La librairie Cochrane avait réalisé, il y a quelques années, une revue systématique de l’efficacité de la phytothérapie dans le traitement de l’arthrose avec des conclusions en demi teinte. Mais d’autres études sont venues s’ajouter à la masse d’informations sur le sujet, raison pour laquelle une équipe de l’université de Victoria (Australie) a complété cette méta-analyse en ajoutant les études publiées entre janvier 2000 et décembre 2006.

Deux études ont évalué les effets d’une préparation chinoise, le SKI306X par rapport à ceux du diclofénac : à la dose journalière de 600mg en trois prises, le SKI306X donnait un résultat comparable à 100mg/jour de la préparation retard de diclofénac en terme de sédation de la douleur.
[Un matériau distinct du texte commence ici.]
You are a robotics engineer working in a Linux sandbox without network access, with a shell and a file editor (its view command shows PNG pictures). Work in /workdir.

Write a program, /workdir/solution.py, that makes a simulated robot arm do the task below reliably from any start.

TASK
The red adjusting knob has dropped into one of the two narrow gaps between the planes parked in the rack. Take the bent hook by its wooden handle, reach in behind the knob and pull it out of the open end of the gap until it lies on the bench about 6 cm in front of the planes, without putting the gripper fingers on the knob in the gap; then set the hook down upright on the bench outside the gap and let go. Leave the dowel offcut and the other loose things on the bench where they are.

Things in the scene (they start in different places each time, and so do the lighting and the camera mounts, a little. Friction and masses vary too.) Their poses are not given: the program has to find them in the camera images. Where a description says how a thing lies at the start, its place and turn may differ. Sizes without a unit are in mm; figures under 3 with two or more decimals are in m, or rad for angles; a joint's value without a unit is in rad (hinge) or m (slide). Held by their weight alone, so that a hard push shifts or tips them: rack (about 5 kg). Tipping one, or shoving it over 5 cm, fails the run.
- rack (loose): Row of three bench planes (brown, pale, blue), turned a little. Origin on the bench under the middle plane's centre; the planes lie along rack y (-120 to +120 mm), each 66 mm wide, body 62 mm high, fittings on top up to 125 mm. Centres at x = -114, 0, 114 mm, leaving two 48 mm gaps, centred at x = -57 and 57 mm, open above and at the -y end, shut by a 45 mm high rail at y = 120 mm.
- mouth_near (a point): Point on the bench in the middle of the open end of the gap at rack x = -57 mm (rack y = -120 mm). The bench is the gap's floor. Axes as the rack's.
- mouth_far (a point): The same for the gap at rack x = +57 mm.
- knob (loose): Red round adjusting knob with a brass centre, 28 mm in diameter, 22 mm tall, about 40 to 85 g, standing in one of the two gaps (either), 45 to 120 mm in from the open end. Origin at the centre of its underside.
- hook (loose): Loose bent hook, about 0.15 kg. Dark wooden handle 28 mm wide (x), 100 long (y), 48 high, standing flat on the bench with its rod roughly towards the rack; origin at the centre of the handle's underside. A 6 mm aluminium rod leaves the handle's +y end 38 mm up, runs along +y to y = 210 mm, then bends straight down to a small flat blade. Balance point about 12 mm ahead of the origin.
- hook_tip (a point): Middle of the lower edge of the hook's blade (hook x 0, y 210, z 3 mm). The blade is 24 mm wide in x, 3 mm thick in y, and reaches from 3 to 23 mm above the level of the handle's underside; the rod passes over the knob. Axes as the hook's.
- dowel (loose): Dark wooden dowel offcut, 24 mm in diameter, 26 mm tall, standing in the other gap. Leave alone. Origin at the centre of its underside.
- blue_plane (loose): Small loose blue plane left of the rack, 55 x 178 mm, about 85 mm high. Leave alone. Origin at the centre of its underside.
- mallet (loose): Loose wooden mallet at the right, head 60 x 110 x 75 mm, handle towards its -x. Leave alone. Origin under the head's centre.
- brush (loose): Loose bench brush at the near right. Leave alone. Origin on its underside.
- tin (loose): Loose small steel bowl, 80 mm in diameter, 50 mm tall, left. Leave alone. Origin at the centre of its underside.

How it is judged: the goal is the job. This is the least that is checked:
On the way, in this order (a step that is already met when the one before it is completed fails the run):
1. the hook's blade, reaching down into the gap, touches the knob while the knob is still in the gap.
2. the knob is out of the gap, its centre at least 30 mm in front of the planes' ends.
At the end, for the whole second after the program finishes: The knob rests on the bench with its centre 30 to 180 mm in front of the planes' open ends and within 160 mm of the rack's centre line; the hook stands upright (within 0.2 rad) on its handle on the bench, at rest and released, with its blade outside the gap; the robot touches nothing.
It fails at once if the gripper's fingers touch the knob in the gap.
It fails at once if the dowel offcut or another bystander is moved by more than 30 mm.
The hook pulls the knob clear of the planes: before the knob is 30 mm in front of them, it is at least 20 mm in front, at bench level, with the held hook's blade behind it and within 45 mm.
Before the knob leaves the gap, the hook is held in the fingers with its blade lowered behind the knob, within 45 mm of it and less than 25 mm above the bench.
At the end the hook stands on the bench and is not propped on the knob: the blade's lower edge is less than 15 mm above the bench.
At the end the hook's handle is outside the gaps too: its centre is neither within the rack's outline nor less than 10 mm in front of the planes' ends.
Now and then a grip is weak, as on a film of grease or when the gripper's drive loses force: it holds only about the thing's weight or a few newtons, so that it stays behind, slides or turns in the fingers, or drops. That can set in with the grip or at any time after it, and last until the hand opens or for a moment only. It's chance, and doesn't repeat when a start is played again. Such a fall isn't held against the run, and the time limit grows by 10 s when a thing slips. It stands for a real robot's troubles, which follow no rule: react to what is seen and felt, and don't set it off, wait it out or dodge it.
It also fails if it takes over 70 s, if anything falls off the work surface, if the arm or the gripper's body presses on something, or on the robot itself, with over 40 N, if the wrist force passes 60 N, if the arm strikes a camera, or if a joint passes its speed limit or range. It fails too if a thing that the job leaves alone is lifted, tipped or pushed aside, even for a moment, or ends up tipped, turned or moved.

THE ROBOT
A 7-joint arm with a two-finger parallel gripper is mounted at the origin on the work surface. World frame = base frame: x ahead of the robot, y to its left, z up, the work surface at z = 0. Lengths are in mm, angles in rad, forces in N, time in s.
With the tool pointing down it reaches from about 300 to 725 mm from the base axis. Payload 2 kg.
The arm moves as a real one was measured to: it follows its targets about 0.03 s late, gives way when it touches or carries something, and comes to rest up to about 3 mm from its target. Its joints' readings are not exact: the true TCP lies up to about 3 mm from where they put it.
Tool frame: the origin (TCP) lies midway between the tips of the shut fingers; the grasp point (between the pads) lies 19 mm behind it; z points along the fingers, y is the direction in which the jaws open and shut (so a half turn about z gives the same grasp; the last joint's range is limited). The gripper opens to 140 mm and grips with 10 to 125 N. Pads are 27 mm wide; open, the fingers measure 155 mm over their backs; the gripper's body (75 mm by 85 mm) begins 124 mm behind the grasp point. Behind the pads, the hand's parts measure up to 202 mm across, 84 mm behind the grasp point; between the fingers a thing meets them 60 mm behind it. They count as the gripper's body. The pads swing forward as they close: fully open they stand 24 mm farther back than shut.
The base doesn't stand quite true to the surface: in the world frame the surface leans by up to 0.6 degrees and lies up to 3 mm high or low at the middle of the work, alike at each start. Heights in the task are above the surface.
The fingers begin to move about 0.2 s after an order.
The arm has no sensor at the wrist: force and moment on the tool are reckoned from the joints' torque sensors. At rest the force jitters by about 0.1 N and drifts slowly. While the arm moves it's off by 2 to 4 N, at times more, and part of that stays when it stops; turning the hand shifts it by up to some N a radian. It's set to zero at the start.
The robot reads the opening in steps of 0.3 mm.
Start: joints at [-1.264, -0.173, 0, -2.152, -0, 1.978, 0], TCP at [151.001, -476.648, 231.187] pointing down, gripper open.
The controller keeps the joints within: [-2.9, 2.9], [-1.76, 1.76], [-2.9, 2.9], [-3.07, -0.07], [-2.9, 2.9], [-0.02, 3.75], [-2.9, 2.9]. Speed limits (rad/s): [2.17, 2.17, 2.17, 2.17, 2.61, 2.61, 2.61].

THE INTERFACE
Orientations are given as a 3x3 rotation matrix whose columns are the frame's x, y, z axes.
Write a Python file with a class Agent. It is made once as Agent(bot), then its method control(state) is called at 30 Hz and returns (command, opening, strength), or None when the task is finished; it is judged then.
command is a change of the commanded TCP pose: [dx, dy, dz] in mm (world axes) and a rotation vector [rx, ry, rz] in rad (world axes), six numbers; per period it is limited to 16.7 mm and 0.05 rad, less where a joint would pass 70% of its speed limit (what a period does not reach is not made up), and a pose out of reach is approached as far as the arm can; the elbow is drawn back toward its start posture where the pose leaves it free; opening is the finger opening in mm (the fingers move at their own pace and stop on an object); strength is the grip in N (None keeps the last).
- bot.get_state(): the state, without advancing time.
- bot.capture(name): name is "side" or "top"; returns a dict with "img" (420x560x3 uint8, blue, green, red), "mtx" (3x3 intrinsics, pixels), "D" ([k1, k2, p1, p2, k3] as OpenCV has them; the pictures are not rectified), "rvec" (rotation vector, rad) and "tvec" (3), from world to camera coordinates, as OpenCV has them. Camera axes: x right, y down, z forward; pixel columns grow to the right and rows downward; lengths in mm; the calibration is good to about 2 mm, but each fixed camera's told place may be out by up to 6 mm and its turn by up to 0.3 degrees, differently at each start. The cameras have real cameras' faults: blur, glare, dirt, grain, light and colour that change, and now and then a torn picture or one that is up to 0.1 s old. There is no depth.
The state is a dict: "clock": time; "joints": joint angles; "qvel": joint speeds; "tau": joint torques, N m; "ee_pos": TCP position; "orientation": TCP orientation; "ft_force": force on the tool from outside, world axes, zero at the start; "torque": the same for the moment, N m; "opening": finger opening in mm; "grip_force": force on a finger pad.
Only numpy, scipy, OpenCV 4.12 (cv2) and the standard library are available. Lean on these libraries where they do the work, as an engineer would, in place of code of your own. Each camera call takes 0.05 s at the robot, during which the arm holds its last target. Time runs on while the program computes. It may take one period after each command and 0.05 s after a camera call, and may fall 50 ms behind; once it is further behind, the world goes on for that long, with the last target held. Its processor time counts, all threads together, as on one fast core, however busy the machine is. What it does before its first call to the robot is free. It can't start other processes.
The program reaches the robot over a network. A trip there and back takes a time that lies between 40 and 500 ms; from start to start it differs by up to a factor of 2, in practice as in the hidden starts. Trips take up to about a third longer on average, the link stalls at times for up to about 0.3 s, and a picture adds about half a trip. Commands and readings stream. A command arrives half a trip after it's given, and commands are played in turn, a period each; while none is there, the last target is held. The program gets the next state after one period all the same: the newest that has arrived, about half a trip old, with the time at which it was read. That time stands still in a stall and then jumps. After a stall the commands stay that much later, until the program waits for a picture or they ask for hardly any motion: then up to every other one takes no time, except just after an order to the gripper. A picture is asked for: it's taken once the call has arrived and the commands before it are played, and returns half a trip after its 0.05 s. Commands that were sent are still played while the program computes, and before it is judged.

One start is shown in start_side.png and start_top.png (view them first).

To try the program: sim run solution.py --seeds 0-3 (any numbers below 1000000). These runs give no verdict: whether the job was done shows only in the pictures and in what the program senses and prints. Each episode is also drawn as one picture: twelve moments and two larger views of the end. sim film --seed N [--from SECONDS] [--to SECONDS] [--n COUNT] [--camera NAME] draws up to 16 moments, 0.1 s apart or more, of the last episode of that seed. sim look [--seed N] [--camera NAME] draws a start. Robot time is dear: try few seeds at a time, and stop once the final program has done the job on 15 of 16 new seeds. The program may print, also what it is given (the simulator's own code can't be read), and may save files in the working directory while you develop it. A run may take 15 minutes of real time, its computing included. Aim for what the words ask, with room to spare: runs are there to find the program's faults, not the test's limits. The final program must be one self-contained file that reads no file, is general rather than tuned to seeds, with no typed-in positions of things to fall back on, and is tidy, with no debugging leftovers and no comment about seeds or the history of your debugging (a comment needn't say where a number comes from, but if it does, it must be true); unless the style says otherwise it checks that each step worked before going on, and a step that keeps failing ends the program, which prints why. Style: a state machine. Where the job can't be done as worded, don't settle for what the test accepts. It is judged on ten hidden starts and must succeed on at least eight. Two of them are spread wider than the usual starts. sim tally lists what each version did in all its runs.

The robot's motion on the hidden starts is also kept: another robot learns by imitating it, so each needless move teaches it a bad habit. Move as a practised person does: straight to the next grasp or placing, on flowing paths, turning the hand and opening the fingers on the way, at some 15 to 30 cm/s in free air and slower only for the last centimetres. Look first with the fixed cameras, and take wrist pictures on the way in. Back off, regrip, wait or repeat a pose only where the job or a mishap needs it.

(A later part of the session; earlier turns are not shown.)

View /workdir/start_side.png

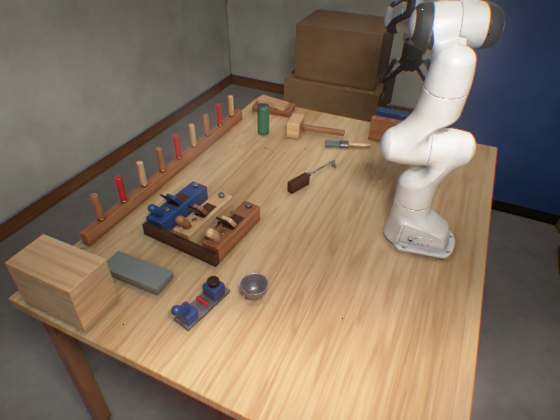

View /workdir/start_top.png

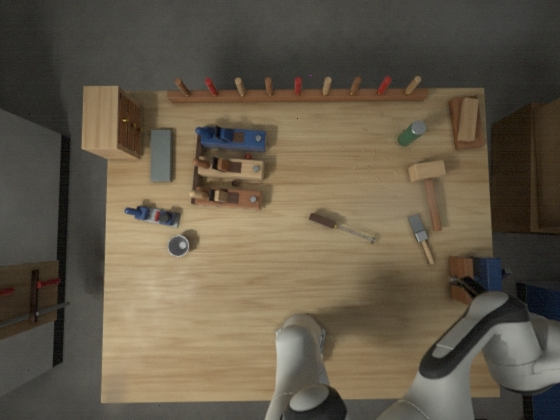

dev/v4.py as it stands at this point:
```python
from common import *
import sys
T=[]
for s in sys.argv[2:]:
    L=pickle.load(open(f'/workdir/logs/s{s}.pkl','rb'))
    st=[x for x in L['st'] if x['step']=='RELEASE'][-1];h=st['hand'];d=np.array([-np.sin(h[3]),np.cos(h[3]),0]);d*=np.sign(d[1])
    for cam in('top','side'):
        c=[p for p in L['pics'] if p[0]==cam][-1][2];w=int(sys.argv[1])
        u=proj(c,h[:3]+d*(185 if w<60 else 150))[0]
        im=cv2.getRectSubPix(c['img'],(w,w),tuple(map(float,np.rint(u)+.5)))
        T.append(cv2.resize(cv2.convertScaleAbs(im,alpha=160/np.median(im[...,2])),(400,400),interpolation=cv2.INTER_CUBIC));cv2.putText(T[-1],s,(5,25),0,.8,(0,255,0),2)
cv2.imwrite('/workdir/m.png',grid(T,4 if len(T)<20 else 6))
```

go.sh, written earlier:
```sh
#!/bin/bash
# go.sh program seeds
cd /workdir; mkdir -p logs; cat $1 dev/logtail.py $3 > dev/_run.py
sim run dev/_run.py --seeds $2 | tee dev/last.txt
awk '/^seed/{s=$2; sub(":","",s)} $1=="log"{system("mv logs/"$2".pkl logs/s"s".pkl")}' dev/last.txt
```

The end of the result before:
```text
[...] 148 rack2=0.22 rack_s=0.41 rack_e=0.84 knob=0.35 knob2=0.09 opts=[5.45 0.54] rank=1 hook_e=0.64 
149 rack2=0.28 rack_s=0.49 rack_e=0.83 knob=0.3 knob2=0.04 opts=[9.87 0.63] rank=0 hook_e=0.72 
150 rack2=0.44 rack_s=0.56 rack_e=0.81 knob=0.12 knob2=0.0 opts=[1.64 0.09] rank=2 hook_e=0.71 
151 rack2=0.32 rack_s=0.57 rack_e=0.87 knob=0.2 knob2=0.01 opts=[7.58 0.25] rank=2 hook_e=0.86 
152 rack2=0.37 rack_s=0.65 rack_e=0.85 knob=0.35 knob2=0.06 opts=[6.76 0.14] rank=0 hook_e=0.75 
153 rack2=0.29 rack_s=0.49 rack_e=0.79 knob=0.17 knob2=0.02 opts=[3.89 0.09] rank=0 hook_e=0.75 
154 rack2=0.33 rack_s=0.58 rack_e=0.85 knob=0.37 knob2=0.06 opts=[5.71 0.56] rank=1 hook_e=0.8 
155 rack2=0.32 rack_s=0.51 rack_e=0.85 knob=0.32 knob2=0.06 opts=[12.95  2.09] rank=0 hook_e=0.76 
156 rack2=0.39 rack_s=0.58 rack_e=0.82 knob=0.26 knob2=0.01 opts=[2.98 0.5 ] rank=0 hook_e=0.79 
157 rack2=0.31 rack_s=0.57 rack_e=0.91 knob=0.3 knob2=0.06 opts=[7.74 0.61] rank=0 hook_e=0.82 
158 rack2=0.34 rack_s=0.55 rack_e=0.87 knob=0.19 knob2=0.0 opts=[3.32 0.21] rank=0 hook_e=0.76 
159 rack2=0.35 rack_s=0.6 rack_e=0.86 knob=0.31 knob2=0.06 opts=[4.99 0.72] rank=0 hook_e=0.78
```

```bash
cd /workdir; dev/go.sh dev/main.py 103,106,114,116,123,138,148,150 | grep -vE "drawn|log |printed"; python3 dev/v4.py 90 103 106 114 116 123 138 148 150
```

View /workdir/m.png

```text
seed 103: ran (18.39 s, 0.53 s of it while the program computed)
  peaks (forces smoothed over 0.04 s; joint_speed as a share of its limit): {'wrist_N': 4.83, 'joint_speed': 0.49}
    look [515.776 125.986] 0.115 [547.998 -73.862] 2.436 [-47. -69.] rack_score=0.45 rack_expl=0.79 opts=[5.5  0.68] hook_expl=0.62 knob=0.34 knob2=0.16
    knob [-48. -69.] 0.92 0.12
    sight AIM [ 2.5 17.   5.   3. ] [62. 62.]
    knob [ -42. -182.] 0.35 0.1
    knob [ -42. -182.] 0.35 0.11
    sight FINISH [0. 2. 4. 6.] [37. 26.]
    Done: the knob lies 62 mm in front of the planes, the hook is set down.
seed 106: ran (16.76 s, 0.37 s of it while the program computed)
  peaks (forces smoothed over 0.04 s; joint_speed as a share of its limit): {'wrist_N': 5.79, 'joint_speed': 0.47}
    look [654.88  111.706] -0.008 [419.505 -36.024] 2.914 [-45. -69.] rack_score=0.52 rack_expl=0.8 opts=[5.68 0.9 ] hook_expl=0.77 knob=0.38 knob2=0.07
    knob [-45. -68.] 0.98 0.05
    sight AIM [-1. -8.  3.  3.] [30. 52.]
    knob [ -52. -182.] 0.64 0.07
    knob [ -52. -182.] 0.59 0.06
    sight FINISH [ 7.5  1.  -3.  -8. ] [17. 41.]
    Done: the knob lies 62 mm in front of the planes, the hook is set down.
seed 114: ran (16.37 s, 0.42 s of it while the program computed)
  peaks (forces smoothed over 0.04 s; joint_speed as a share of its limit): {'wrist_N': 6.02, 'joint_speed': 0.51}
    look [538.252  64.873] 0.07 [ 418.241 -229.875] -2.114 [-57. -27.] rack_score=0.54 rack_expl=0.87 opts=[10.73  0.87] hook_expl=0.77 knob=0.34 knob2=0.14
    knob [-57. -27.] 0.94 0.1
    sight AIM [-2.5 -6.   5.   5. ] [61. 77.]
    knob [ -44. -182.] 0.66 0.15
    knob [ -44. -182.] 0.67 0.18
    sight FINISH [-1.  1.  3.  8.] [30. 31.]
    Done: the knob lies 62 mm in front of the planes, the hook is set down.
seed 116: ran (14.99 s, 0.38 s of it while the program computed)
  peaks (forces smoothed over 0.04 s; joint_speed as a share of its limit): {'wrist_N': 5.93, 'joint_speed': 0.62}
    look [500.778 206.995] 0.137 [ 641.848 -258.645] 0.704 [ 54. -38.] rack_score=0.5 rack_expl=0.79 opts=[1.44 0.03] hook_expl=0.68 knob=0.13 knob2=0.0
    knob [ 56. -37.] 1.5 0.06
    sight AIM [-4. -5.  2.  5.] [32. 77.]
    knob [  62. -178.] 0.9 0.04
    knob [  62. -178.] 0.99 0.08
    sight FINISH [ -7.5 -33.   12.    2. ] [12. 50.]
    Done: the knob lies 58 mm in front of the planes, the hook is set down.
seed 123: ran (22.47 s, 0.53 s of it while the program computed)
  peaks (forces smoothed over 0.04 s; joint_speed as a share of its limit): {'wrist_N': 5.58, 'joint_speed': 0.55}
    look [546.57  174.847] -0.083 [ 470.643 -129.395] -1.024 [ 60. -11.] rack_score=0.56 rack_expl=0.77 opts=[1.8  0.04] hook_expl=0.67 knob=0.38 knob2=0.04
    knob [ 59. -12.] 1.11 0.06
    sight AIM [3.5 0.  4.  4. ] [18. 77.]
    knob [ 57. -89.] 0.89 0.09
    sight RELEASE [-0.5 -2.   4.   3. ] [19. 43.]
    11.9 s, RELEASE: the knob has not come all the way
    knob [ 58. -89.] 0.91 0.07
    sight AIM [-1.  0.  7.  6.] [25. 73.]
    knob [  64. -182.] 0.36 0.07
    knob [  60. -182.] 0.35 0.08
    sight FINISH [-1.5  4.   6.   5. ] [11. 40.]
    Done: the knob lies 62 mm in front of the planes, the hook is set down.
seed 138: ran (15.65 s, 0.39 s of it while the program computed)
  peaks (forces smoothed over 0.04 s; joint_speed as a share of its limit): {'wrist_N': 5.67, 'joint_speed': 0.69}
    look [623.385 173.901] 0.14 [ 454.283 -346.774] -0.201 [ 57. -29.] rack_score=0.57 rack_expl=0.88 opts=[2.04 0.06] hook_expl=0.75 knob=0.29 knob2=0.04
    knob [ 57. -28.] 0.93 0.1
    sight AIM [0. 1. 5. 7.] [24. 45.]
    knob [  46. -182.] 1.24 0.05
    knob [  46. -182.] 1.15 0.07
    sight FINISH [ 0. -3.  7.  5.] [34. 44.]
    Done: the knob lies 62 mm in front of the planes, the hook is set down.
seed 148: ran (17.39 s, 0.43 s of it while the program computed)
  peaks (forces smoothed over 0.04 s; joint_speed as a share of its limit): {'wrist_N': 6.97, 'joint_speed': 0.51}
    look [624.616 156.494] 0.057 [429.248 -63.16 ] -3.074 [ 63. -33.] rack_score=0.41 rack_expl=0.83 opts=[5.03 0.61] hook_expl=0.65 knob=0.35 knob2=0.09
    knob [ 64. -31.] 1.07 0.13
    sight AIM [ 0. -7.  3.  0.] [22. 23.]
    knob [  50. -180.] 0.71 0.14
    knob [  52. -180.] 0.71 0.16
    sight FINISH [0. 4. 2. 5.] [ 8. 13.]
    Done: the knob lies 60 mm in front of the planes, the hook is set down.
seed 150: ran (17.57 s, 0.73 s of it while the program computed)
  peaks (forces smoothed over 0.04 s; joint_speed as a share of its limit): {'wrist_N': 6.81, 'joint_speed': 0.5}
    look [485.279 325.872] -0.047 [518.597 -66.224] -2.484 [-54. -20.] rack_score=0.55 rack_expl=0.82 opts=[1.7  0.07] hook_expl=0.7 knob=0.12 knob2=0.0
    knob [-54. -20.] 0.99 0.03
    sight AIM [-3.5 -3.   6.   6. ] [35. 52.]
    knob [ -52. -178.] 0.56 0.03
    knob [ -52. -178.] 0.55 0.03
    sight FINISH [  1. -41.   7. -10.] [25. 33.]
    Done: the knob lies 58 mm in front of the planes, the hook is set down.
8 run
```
Dans deux essais, l’administration de 5g de Rosa canina (rosier du chien), comparée au placebo entraînait une réduction significative de la douleur mesurée sur une échelle visuelle. L’Harpagophytum procumbens (griffe du diable) évalué par rapport au placebo dans deux autres études a montré également un effet favorable sur la douleur. Trois autres travaux ont comparé Phytodolor (écorce de frêne, feuille de tremble, écorce de tremble) au placebo mais les mesures n’ont pas été contrôlées. Enfin, trois études avec du gingembre n’ont pu être poolées parce que les préparations utilisées étaient fort différentes. Par contre, l’action bénéfique de l’association graine de soja – avocat insaponifiable, dont l’efficacité avait été reconnue dans la première méta-analyse, a été confirmée dans une étude supplémentaire. Aucun de ces essais n’a mis en évidence d’effets secondaires notables avec aucune de ces préparations envisagées.

Les autres études retenues dans l’analyse australienne ne permettent pas de tirer de conclusion dans la mesure où elles concernaient chaque fois un produit différent.

Cameron M et coll. : « Herbal therapy for treating osteoarthritis: update of Cochrane review” Ann Rheum Dis 2007; 66(Suppl II) : 494 (SAT0213). Communication à l’EULAR Barcelone, 16 juin 2007

 

 

 

Grossesse

Les membres du réseau suisse de phytothérapie gynécologique HERBADONNA sont particulièrement intéressés et connaisseurs sur ce sujet (Dr sc.nat. Beatrix Falch).

Lors de cette période importante, je recommande le suivi par un médecin auquel vous pourrez demander d'utiliser des plantes.